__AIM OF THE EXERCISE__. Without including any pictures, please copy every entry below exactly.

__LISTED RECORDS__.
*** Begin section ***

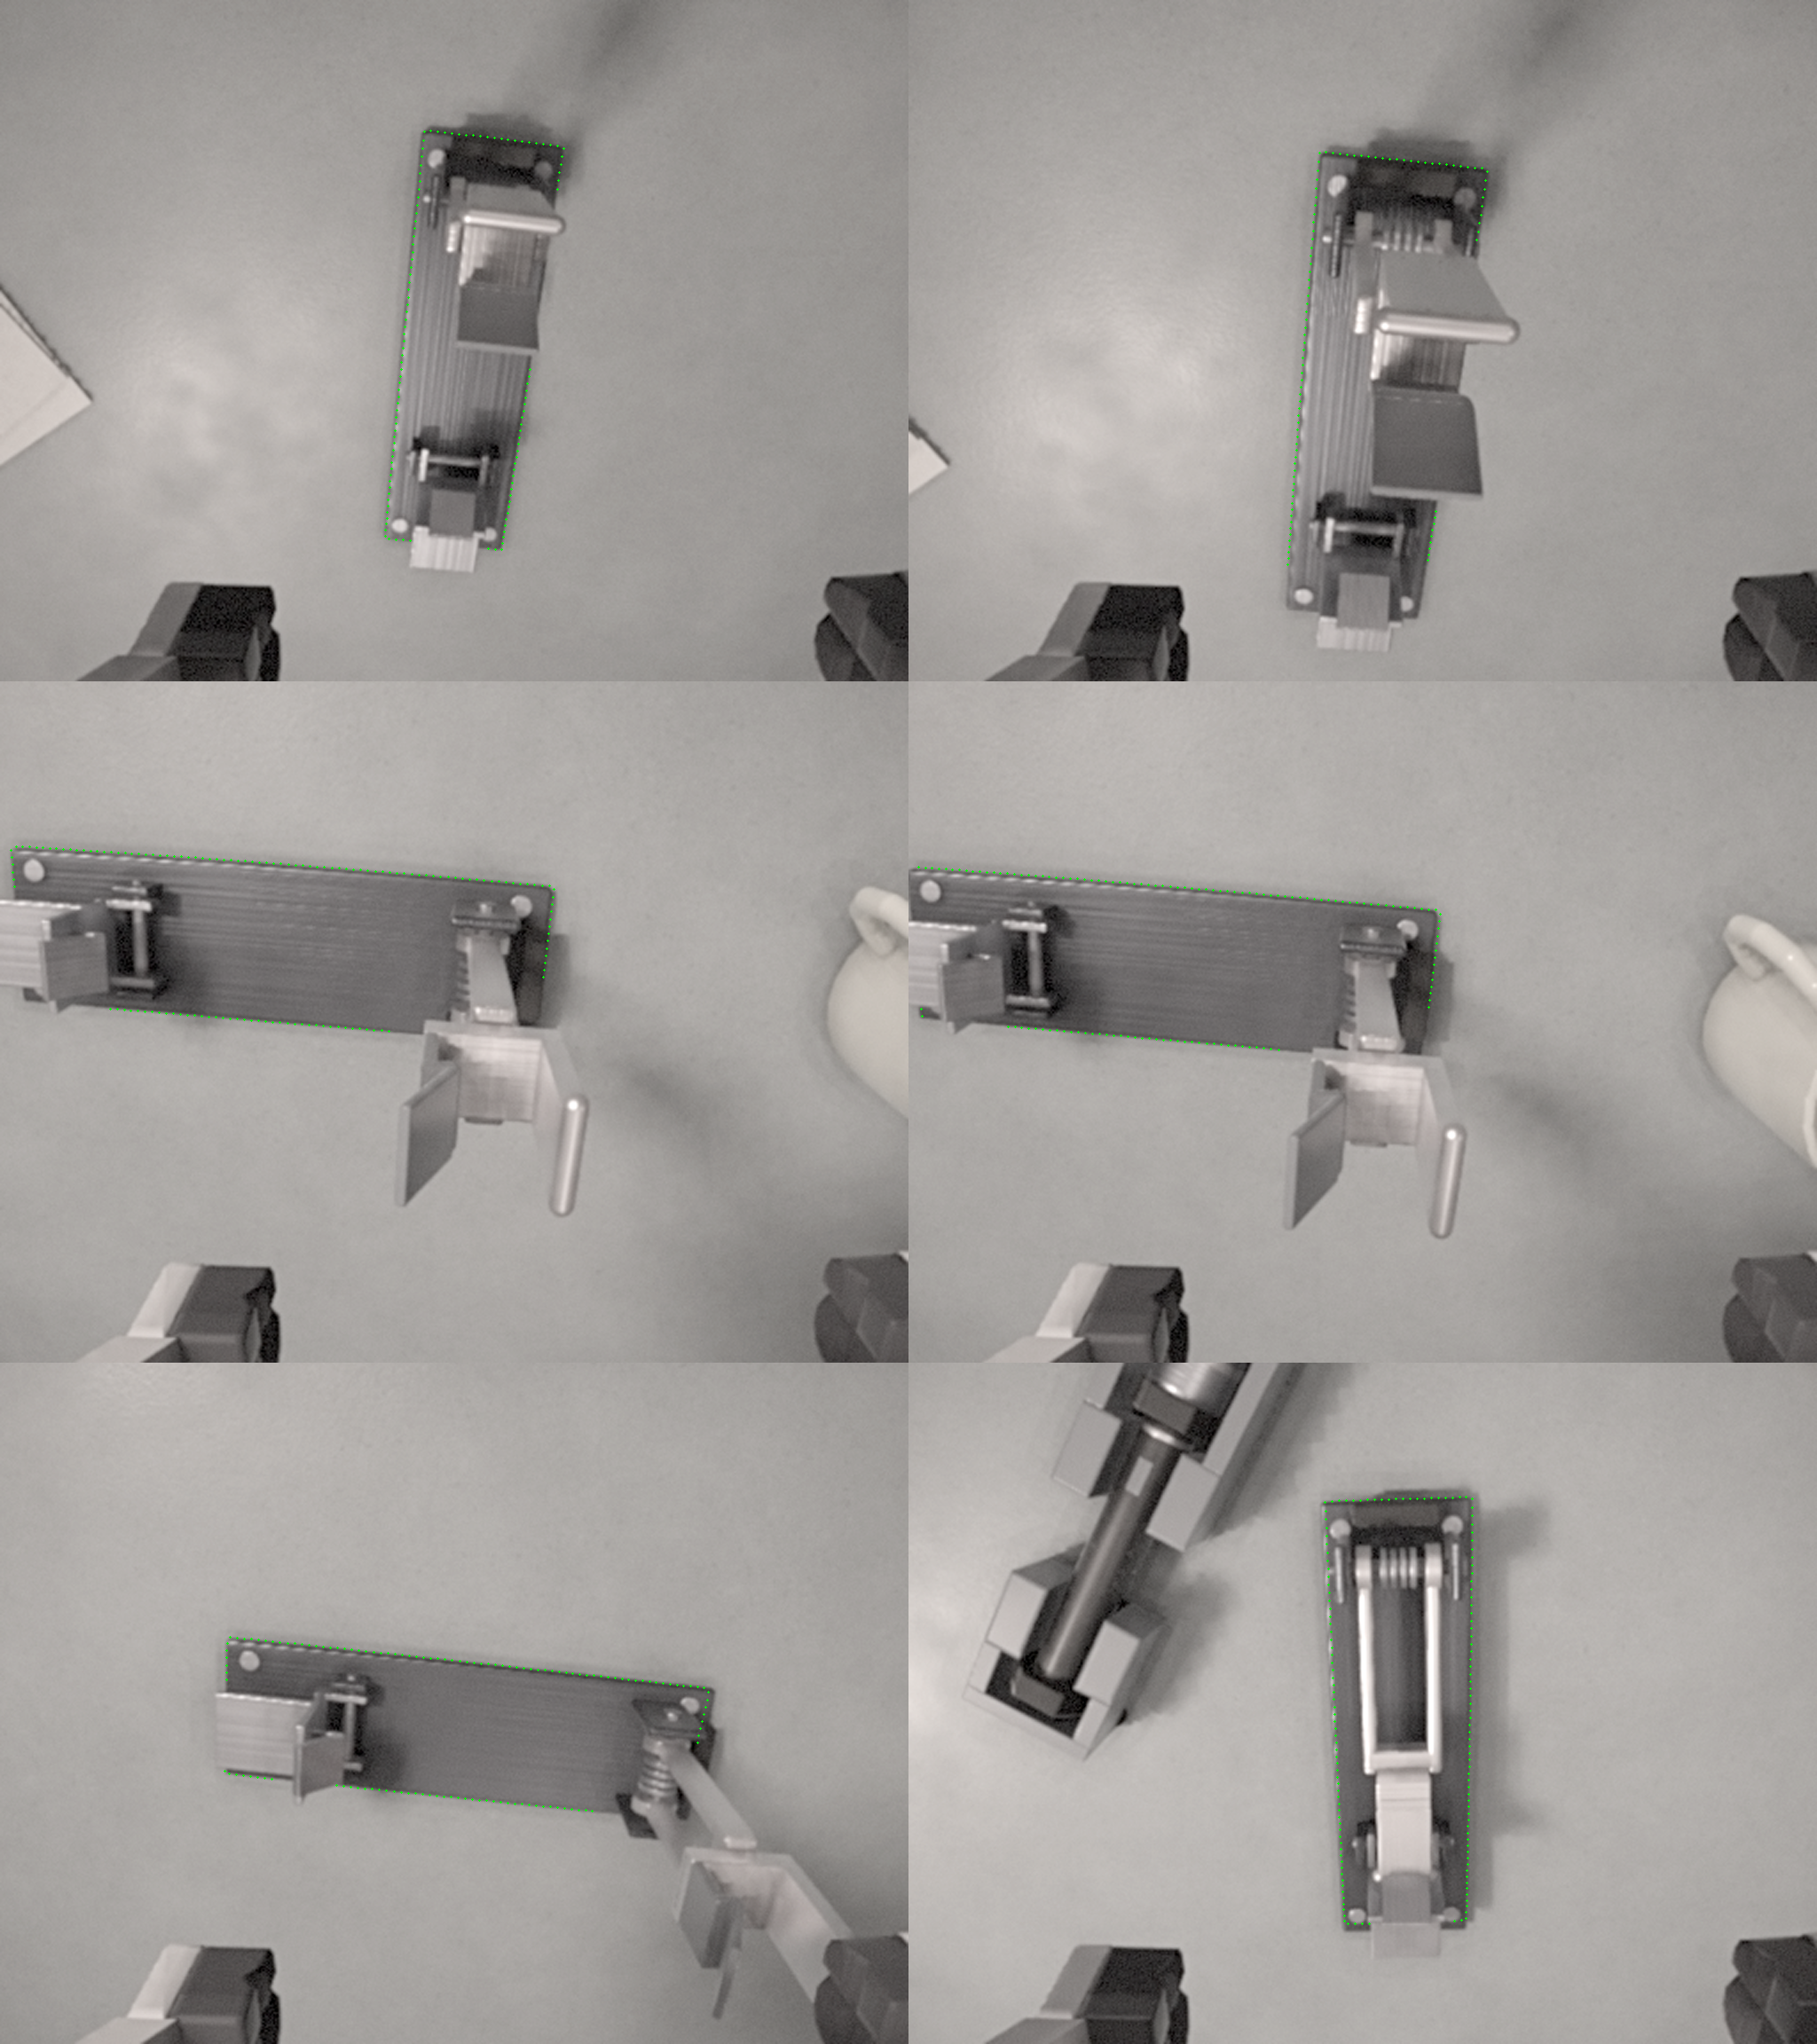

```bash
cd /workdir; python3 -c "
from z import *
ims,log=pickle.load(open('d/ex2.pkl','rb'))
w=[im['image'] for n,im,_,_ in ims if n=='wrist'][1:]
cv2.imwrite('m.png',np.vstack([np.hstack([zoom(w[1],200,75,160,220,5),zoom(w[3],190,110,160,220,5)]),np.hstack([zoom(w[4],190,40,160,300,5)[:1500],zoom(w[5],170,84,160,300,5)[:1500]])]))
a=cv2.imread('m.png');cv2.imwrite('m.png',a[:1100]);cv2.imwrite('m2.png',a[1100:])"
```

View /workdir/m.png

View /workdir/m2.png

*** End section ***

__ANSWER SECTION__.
```bash
cd /workdir; python3 -c "
from z import *
ims,log=pickle.load(open('d/ex2.pkl','rb'))
w=[im['image'] for n,im,_,_ in ims if n=='wrist'][1:]
cv2.imwrite('m.png',np.vstack([np.hstack([zoom(w[1],200,75,160,220,5),zoom(w[3],190,110,160,220,5)]),np.hstack([zoom(w[4],190,40,160,300,5)[:1500],zoom(w[5],170,84,160,300,5)[:1500]])]))
a=cv2.imread('m.png');cv2.imwrite('m.png',a[:1100]);cv2.imwrite('m2.png',a[1100:])"
```

View /workdir/m.png

View /workdir/m2.png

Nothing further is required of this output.